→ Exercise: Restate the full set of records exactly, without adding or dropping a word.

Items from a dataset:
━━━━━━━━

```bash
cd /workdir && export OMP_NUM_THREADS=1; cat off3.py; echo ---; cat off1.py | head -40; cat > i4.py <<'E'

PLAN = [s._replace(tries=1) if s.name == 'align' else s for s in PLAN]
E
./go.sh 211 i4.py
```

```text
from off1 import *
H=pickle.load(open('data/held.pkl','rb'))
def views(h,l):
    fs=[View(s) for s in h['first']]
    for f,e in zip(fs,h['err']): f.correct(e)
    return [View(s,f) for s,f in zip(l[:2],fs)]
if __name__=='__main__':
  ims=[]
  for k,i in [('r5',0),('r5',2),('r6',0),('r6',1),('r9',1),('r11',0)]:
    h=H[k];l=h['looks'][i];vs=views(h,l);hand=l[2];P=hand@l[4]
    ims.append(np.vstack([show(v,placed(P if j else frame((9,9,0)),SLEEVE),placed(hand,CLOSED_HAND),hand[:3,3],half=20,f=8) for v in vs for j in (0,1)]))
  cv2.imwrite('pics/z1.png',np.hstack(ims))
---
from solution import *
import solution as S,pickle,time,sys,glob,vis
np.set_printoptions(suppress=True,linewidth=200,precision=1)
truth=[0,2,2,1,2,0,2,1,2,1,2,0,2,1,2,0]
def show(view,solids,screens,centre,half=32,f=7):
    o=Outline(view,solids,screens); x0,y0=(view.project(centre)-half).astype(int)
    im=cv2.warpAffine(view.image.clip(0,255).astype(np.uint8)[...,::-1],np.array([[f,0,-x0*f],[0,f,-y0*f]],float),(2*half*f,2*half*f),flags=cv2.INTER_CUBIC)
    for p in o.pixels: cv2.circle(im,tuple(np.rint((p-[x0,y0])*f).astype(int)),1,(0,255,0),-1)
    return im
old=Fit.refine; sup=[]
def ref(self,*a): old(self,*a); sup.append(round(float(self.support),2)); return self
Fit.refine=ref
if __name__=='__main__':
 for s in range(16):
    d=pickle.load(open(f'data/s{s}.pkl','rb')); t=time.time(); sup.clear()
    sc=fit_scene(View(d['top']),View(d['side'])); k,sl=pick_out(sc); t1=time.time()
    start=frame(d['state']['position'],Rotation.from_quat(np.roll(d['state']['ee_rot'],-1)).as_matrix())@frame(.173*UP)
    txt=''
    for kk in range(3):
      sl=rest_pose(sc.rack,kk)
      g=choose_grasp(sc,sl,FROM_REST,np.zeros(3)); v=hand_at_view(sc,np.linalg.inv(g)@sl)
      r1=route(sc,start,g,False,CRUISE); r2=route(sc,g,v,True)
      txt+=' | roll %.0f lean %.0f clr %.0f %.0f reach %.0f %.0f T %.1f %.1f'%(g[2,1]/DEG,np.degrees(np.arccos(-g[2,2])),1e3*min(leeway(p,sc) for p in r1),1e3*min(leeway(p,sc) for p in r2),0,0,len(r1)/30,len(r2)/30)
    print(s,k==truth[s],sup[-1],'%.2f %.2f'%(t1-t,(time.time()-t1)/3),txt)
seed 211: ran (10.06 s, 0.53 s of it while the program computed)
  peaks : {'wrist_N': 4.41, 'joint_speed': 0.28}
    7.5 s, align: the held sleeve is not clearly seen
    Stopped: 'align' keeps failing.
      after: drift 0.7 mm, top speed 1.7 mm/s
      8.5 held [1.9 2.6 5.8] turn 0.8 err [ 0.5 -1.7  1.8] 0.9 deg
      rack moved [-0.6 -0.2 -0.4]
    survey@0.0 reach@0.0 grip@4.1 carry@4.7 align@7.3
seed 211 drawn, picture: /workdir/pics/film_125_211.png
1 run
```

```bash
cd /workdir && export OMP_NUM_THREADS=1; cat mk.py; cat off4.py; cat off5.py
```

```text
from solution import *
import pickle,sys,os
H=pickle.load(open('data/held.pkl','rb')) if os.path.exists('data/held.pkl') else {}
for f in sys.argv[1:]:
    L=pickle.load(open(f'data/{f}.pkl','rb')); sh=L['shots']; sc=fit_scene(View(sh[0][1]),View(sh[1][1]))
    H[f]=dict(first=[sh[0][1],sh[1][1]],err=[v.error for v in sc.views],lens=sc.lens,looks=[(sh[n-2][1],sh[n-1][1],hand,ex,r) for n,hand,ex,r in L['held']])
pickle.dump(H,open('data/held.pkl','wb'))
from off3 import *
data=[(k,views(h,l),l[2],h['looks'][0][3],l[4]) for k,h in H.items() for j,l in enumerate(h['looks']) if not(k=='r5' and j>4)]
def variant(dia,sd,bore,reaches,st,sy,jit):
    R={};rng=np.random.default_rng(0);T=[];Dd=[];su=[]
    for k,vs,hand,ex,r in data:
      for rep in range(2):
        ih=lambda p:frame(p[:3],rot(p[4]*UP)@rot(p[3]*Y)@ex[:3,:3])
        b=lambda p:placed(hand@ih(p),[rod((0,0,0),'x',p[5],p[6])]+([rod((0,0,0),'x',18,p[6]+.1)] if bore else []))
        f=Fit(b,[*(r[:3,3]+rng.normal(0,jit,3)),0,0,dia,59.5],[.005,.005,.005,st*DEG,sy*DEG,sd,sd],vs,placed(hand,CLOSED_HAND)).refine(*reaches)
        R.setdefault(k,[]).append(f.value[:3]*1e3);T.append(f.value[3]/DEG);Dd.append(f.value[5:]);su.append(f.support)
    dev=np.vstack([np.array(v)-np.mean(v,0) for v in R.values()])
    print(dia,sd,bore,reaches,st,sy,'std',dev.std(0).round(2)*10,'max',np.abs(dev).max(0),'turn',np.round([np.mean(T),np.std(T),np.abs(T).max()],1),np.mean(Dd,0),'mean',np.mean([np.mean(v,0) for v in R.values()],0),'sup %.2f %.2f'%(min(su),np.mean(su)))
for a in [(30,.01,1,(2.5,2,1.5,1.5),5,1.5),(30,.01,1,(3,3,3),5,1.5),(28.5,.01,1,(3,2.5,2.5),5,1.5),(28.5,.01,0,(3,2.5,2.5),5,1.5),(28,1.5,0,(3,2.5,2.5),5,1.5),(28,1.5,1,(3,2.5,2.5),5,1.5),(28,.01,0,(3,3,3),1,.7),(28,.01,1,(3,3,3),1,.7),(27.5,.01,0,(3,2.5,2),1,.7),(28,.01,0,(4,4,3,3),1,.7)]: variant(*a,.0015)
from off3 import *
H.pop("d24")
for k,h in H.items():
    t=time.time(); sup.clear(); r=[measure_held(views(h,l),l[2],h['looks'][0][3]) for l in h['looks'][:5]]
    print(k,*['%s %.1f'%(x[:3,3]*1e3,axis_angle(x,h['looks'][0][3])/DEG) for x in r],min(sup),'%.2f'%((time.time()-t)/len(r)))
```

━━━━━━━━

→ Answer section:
```bash
cd /workdir && export OMP_NUM_THREADS=1; cat off3.py; echo ---; cat off1.py | head -40; cat > i4.py <<'E'

PLAN = [s._replace(tries=1) if s.name == 'align' else s for s in PLAN]
E
./go.sh 211 i4.py
```

```text
from off1 import *
H=pickle.load(open('data/held.pkl','rb'))
def views(h,l):
    fs=[View(s) for s in h['first']]
    for f,e in zip(fs,h['err']): f.correct(e)
    return [View(s,f) for s,f in zip(l[:2],fs)]
if __name__=='__main__':
  ims=[]
  for k,i in [('r5',0),('r5',2),('r6',0),('r6',1),('r9',1),('r11',0)]:
    h=H[k];l=h['looks'][i];vs=views(h,l);hand=l[2];P=hand@l[4]
    ims.append(np.vstack([show(v,placed(P if j else frame((9,9,0)),SLEEVE),placed(hand,CLOSED_HAND),hand[:3,3],half=20,f=8) for v in vs for j in (0,1)]))
  cv2.imwrite('pics/z1.png',np.hstack(ims))
---
from solution import *
import solution as S,pickle,time,sys,glob,vis
np.set_printoptions(suppress=True,linewidth=200,precision=1)
truth=[0,2,2,1,2,0,2,1,2,1,2,0,2,1,2,0]
def show(view,solids,screens,centre,half=32,f=7):
    o=Outline(view,solids,screens); x0,y0=(view.project(centre)-half).astype(int)
    im=cv2.warpAffine(view.image.clip(0,255).astype(np.uint8)[...,::-1],np.array([[f,0,-x0*f],[0,f,-y0*f]],float),(2*half*f,2*half*f),flags=cv2.INTER_CUBIC)
    for p in o.pixels: cv2.circle(im,tuple(np.rint((p-[x0,y0])*f).astype(int)),1,(0,255,0),-1)
    return im
old=Fit.refine; sup=[]
def ref(self,*a): old(self,*a); sup.append(round(float(self.support),2)); return self
Fit.refine=ref
if __name__=='__main__':
 for s in range(16):
    d=pickle.load(open(f'data/s{s}.pkl','rb')); t=time.time(); sup.clear()
    sc=fit_scene(View(d['top']),View(d['side'])); k,sl=pick_out(sc); t1=time.time()
    start=frame(d['state']['position'],Rotation.from_quat(np.roll(d['state']['ee_rot'],-1)).as_matrix())@frame(.173*UP)
    txt=''
    for kk in range(3):
      sl=rest_pose(sc.rack,kk)
      g=choose_grasp(sc,sl,FROM_REST,np.zeros(3)); v=hand_at_view(sc,np.linalg.inv(g)@sl)
      r1=route(sc,start,g,False,CRUISE); r2=route(sc,g,v,True)
      txt+=' | roll %.0f lean %.0f clr %.0f %.0f reach %.0f %.0f T %.1f %.1f'%(g[2,1]/DEG,np.degrees(np.arccos(-g[2,2])),1e3*min(leeway(p,sc) for p in r1),1e3*min(leeway(p,sc) for p in r2),0,0,len(r1)/30,len(r2)/30)
    print(s,k==truth[s],sup[-1],'%.2f %.2f'%(t1-t,(time.time()-t1)/3),txt)
seed 211: ran (10.06 s, 0.53 s of it while the program computed)
  peaks : {'wrist_N': 4.41, 'joint_speed': 0.28}
    7.5 s, align: the held sleeve is not clearly seen
    Stopped: 'align' keeps failing.
      after: drift 0.7 mm, top speed 1.7 mm/s
      8.5 held [1.9 2.6 5.8] turn 0.8 err [ 0.5 -1.7  1.8] 0.9 deg
      rack moved [-0.6 -0.2 -0.4]
    survey@0.0 reach@0.0 grip@4.1 carry@4.7 align@7.3
seed 211 drawn, picture: /workdir/pics/film_125_211.png
1 run
```

```bash
cd /workdir && export OMP_NUM_THREADS=1; cat mk.py; cat off4.py; cat off5.py
```

```text
from solution import *
import pickle,sys,os
H=pickle.load(open('data/held.pkl','rb')) if os.path.exists('data/held.pkl') else {}
for f in sys.argv[1:]:
    L=pickle.load(open(f'data/{f}.pkl','rb')); sh=L['shots']; sc=fit_scene(View(sh[0][1]),View(sh[1][1]))
    H[f]=dict(first=[sh[0][1],sh[1][1]],err=[v.error for v in sc.views],lens=sc.lens,looks=[(sh[n-2][1],sh[n-1][1],hand,ex,r) for n,hand,ex,r in L['held']])
pickle.dump(H,open('data/held.pkl','wb'))
from off3 import *
data=[(k,views(h,l),l[2],h['looks'][0][3],l[4]) for k,h in H.items() for j,l in enumerate(h['looks']) if not(k=='r5' and j>4)]
def variant(dia,sd,bore,reaches,st,sy,jit):
    R={};rng=np.random.default_rng(0);T=[];Dd=[];su=[]
    for k,vs,hand,ex,r in data:
      for rep in range(2):
        ih=lambda p:frame(p[:3],rot(p[4]*UP)@rot(p[3]*Y)@ex[:3,:3])
        b=lambda p:placed(hand@ih(p),[rod((0,0,0),'x',p[5],p[6])]+([rod((0,0,0),'x',18,p[6]+.1)] if bore else []))
        f=Fit(b,[*(r[:3,3]+rng.normal(0,jit,3)),0,0,dia,59.5],[.005,.005,.005,st*DEG,sy*DEG,sd,sd],vs,placed(hand,CLOSED_HAND)).refine(*reaches)
        R.setdefault(k,[]).append(f.value[:3]*1e3);T.append(f.value[3]/DEG);Dd.append(f.value[5:]);su.append(f.support)
    dev=np.vstack([np.array(v)-np.mean(v,0) for v in R.values()])
    print(dia,sd,bore,reaches,st,sy,'std',dev.std(0).round(2)*10,'max',np.abs(dev).max(0),'turn',np.round([np.mean(T),np.std(T),np.abs(T).max()],1),np.mean(Dd,0),'mean',np.mean([np.mean(v,0) for v in R.values()],0),'sup %.2f %.2f'%(min(su),np.mean(su)))
for a in [(30,.01,1,(2.5,2,1.5,1.5),5,1.5),(30,.01,1,(3,3,3),5,1.5),(28.5,.01,1,(3,2.5,2.5),5,1.5),(28.5,.01,0,(3,2.5,2.5),5,1.5),(28,1.5,0,(3,2.5,2.5),5,1.5),(28,1.5,1,(3,2.5,2.5),5,1.5),(28,.01,0,(3,3,3),1,.7),(28,.01,1,(3,3,3),1,.7),(27.5,.01,0,(3,2.5,2),1,.7),(28,.01,0,(4,4,3,3),1,.7)]: variant(*a,.0015)
from off3 import *
H.pop("d24")
for k,h in H.items():
    t=time.time(); sup.clear(); r=[measure_held(views(h,l),l[2],h['looks'][0][3]) for l in h['looks'][:5]]
    print(k,*['%s %.1f'%(x[:3,3]*1e3,axis_angle(x,h['looks'][0][3])/DEG) for x in r],min(sup),'%.2f'%((time.time()-t)/len(r)))
```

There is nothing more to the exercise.